Kapolres Metro Bekasi Kota Kombes Pol Kusumo Wahyu Bintoro SH SIK MH membeberkan hasil operasi saat konferensi pers di Lobby Mapolres, Selasa 23/6/2026. Jajaran Polsek Bantargebang di bawah Panit Narkoba Toto Ilham dan Andika dari Sat Narkoba turut hadir membawa barang bukti obat daftar golongan G hasil penggerebekan toko obat COD.
“Dari 102 kasus, 78 kasus narkotika dan 24 kasus obat keras berbahaya tanpa izin,” ujar Kapolres.
Barang Bukti & Jeratan Hukum
Polisi amankan 121 tersangka, 119 laki-laki dan 2 perempuan.
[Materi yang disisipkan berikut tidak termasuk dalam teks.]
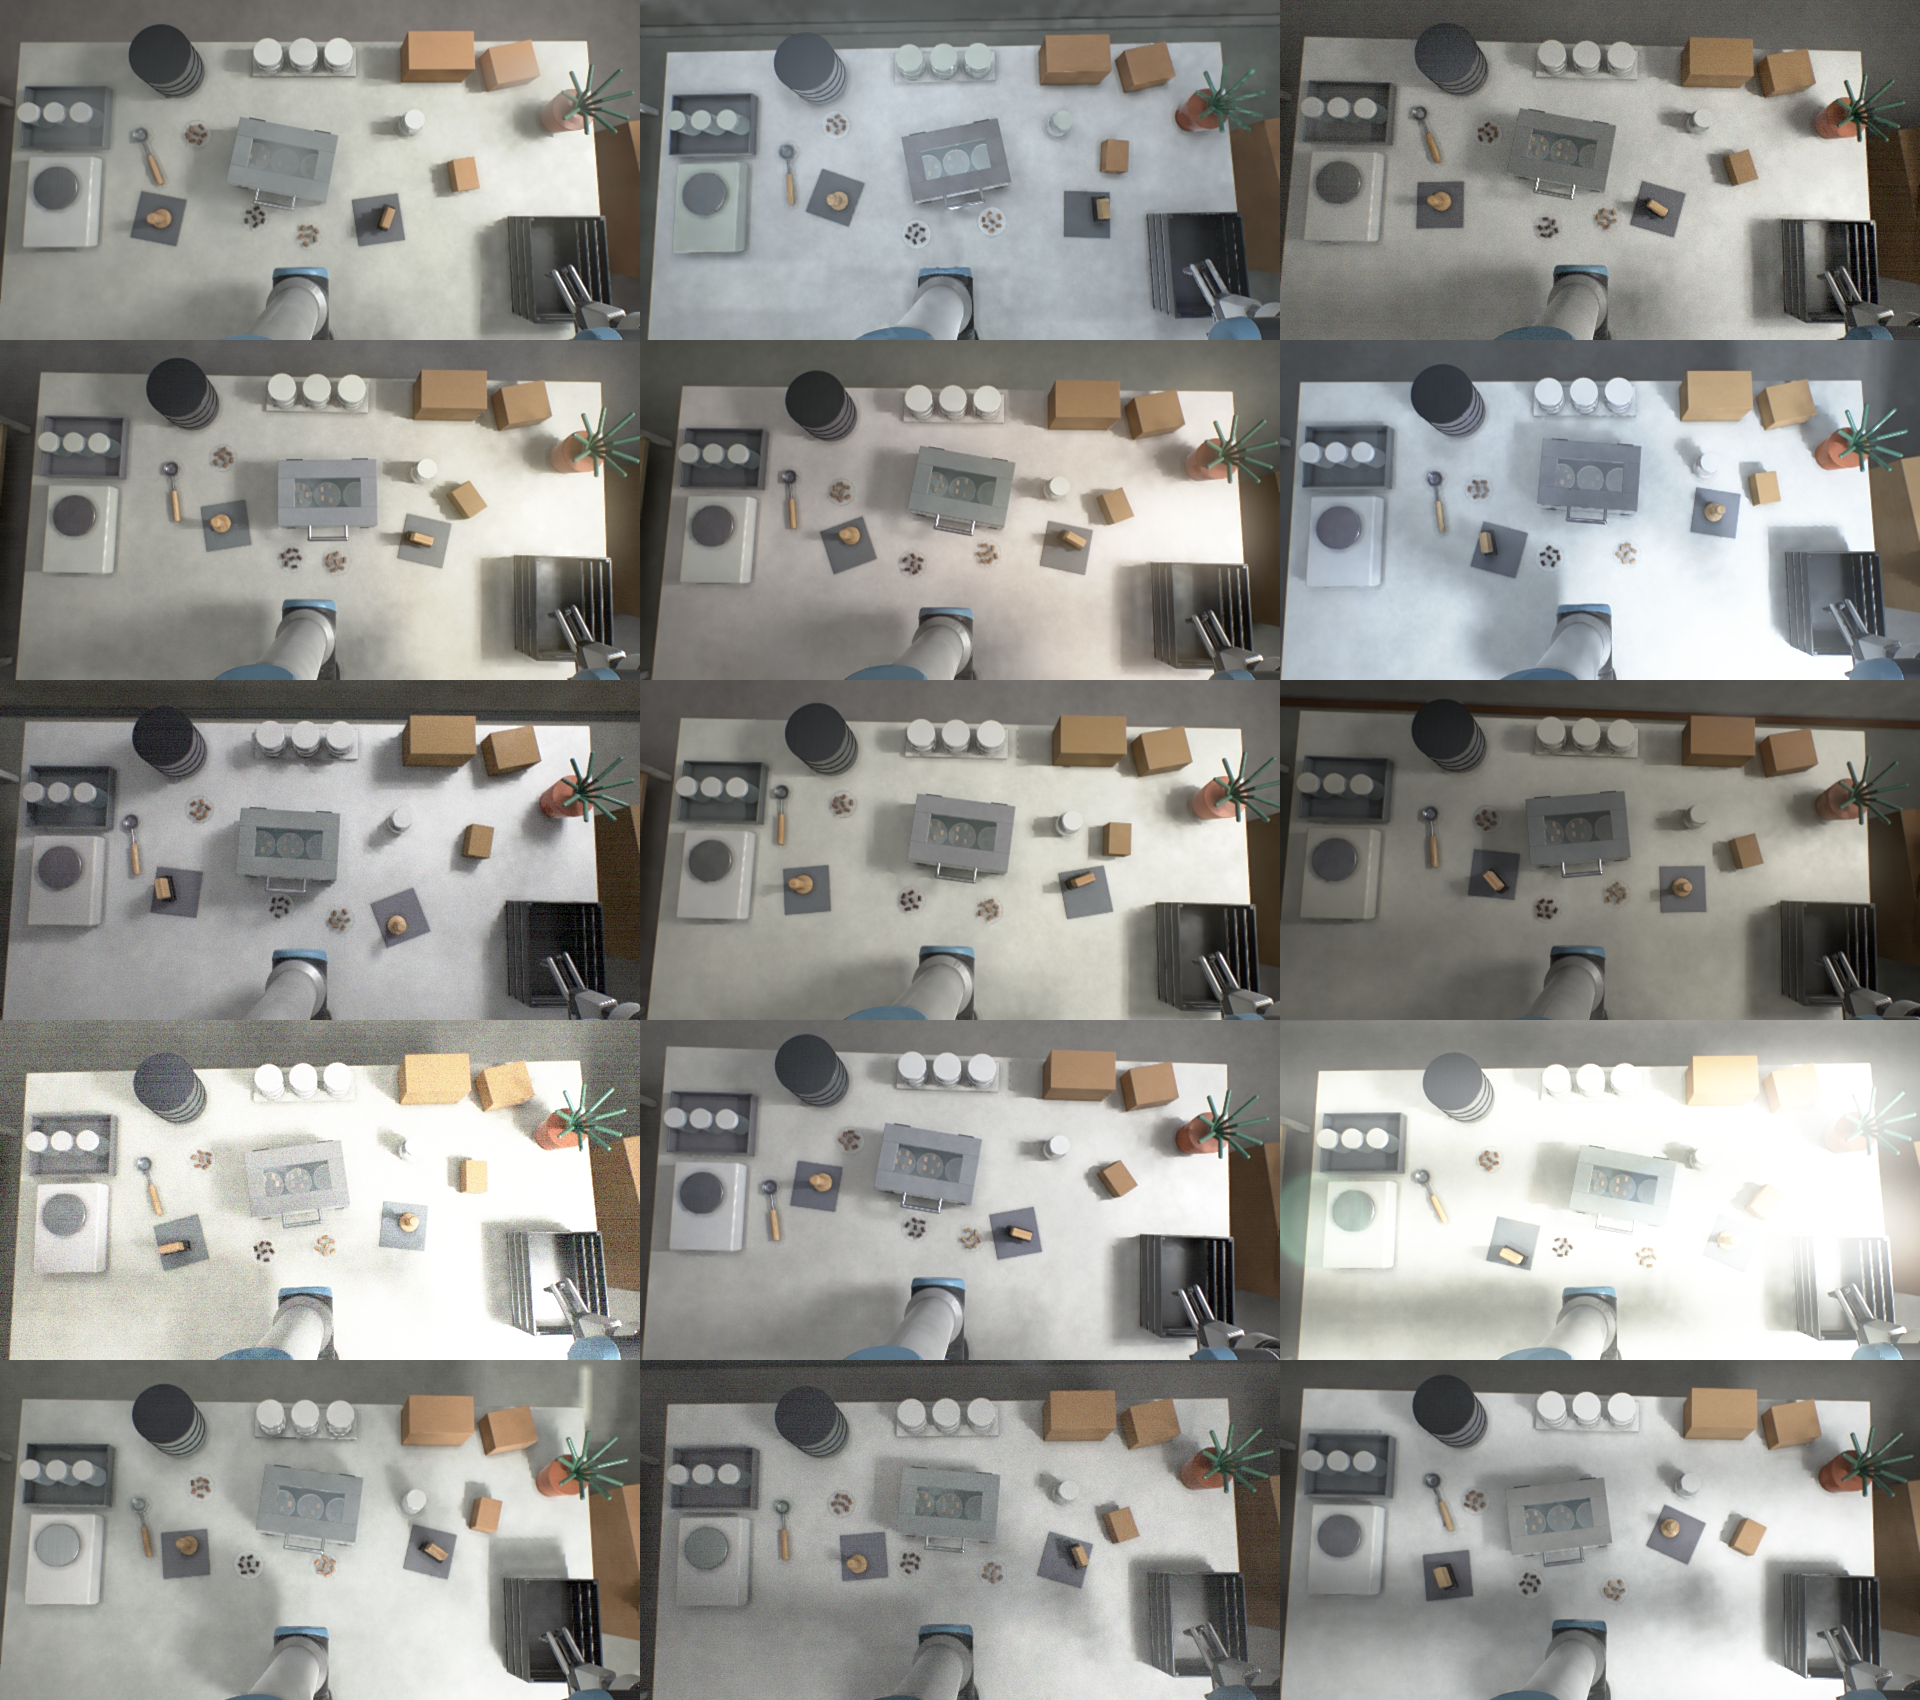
Barang bukti: ganja 156,29 gram, sabu 2.329 gram, ekstasi 5 gram, tembakau sintetis 53,26 gram, serta obat keras 52.740 butir.
Pelaku obat keras dijerat UU 17/2023 tentang Kesehatan Pasal 435-436. Tersangka narkotika dijerat UU 35/2009 Pasal 112 dan 114.
Modus COD Toko Tutup :
Kapolres menyebut modus yang marak dipakai pengedar obat keras adalah COD toko tutup. Pembeli pesan, lalu barang diserahkan saat toko dalam keadaan tutup untuk menghindari pengawasan.
Wilayah rawan: Rawalumbu, Bantargebang, Jatiasih, Jatisampurna, dan Bekasi Selatan.
“Kami minta masyarakat aktif melapor jika temukan toko/pihak jual obat tanpa izin. Setiap laporan kami tindak lanjuti dan tindak tegas pelakunya,” tegas Kusumo.
Polres Metro Bekasi Kota berkomitmen terus menindak peredaran narkoba dan obat berbahaya demi keamanan serta kesehatan warga Kota Bekasi.